In some embodiments, the package substrate 302 may include a connection region 324 at its first side, which is exposed from the encapsulant layer 310 and the shielding layer 312. In this connection region 324, a board to board connector 326 may be mounted on and electrically coupled with the package substrate 302, and further with the semiconductor die 306. As such, the semiconductor package 300 may be connected with an external system through the board to board connector 326.

FIG. 4 illustrates a semiconductor package 400 according to an embodiment of the present application. Different from the semiconductor package 300 shown in FIG. 3, the semiconductor package 400 may have two encapsulant layers and two layers of antenna patterns, each of which lies on one of the encapsulant layers.

In particular, the semiconductor package 400 includes a package substrate 402, which has a first side and a second side opposite to the first side. A first encapsulant layer 410 is formed on the package substrate 402 to encapsulate various components thereon, including a semiconductor die 406. A shielding layer 412 and one or more antenna patterns 414 may be formed on the first encapsulant layer 410, at the first side and the second side of the package substrate 402, respectively.

Furthermore, a second encapsulant layer 418 may be formed on the first encapsulant layer 410 at the second side of the package substrate 402. The additional second encapsulant layer 418 extends along a bottom surface of the entire semiconductor package 400, and thus, one or more additional antenna patterns 420 may be formed on the second encapsulant layer 418 at the second side of the package substrate 402. Similar as interconnection structures 416 that electrically couple the antenna patterns 414 on the first encapsulant layer 410 with the package substrate 402, a set of additional interconnection structures 422 may be formed on the package substrate 402, which extend through the first encapsulant layer 410 and the second encapsulant layer 418 at the second side of the package substrate 402, and are electrically coupled between the additional antenna patterns 420 and the package substrate 402.

Various processes can be used to form the semiconductor packages described in the above embodiments of the present application.

FIGS. 5A to 5E illustrate a method for forming a semiconductor package according to an embodiment of the present application. For example, the method can be used to form the semiconductor package 100 shown in FIG. 1.

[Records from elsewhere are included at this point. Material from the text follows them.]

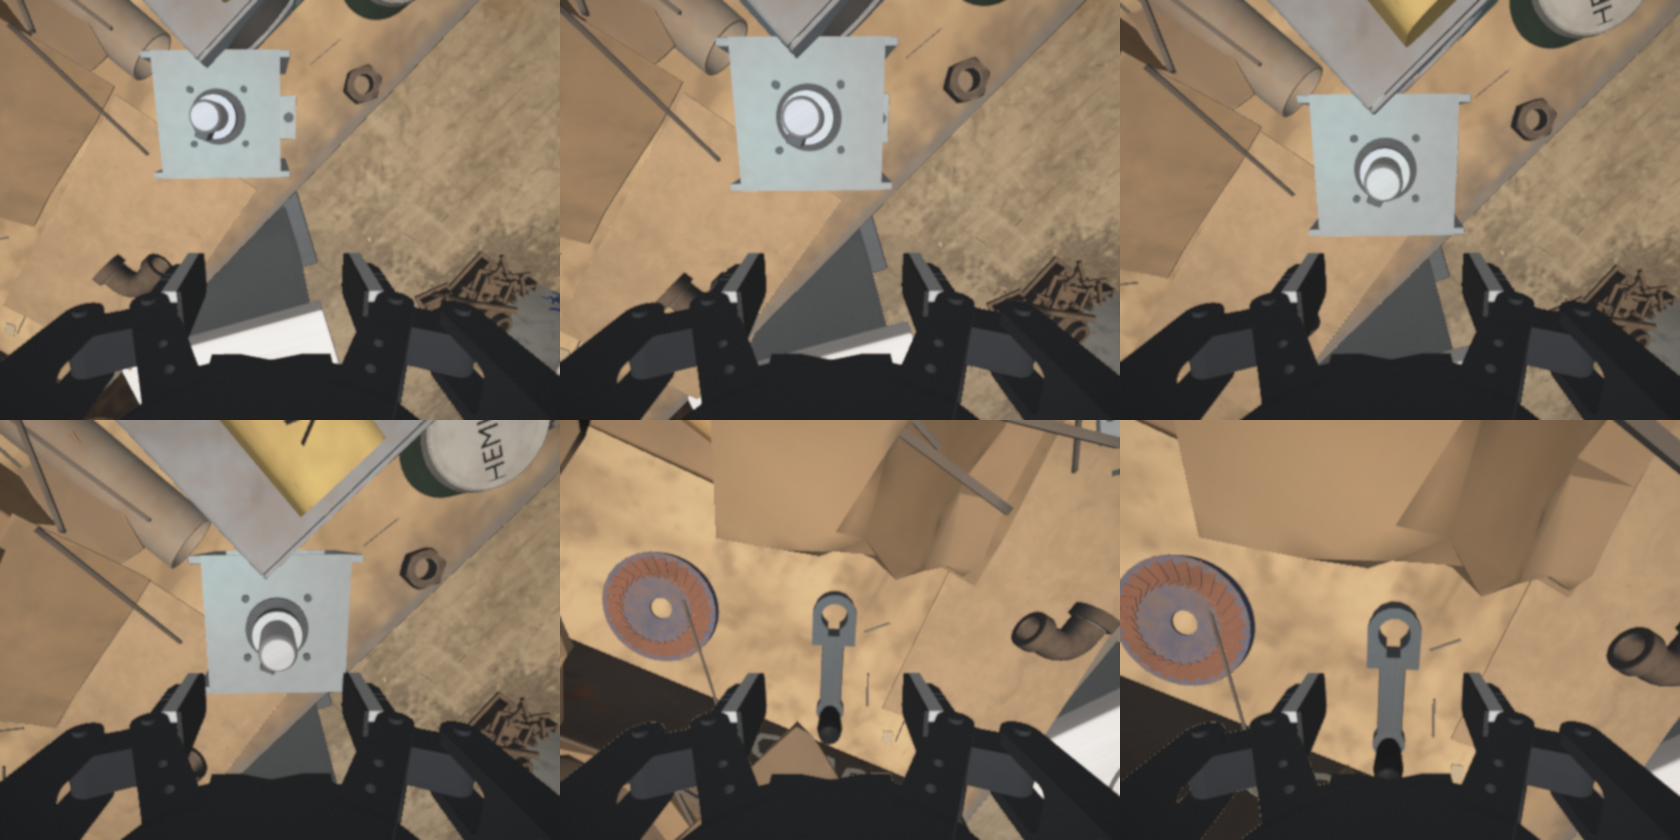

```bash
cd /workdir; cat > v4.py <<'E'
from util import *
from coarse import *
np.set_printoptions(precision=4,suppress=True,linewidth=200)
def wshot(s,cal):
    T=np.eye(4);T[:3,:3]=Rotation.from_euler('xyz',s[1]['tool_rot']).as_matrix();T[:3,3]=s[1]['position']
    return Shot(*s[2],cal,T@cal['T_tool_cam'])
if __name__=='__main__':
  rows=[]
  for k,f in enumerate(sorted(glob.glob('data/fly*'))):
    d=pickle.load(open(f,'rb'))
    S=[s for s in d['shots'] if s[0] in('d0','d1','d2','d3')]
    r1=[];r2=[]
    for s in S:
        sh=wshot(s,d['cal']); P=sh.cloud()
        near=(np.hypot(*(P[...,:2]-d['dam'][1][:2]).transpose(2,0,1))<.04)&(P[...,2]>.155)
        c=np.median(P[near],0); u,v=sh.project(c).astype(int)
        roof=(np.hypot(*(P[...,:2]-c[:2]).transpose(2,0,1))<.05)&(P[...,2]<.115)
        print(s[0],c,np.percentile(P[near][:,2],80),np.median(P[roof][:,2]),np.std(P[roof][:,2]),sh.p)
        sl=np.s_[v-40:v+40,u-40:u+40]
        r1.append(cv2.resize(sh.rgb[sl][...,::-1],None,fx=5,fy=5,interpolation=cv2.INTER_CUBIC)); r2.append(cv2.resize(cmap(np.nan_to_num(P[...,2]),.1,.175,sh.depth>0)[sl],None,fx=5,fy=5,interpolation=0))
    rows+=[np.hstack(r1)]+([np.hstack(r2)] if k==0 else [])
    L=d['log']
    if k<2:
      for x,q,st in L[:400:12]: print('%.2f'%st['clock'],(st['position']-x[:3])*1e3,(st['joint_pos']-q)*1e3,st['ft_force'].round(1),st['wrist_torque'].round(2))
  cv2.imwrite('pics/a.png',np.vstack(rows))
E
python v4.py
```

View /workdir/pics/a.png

As shown in FIG. 5A, a package substrate 502 is provided. Various components and structures may be mounted on the package substrate 502, or particularly on a front side of the package substrate 502. In the embodiment, the package substrate 502 is generally divided into two regions, i.e., a chip region and an antenna region. In the chip region, a semiconductor die 506 and at least one electronic component 508 are mounted, for example, via solder bumps or similar interconnection structures. Furthermore, in the antenna region where one or more antenna or antenna patterns will be formed subsequently, a set of interconnection structures 516 are mounted and fixed onto the package substrate 502, for example, through solder paste or similar conductive adhesives. These interconnection structures 516 may be conductive posts or pillars which may have sufficient strength to withstand shocks or other mechanical operations during subsequent processes. Optionally, one or more interconnection structures may be also formed in or close to the chip region, which may be used to electrically couple a shielding layer to be formed to the package substrate 502. It can be appreciated that the interconnection structures 516 may be connected to conductive pads exposed from the package substrate 502 such that they can be electrically coupled to the package substrate 502, especially conductive structures within the package substrate 502, and further to some other devices that may be electrically connected to the package substrate 502.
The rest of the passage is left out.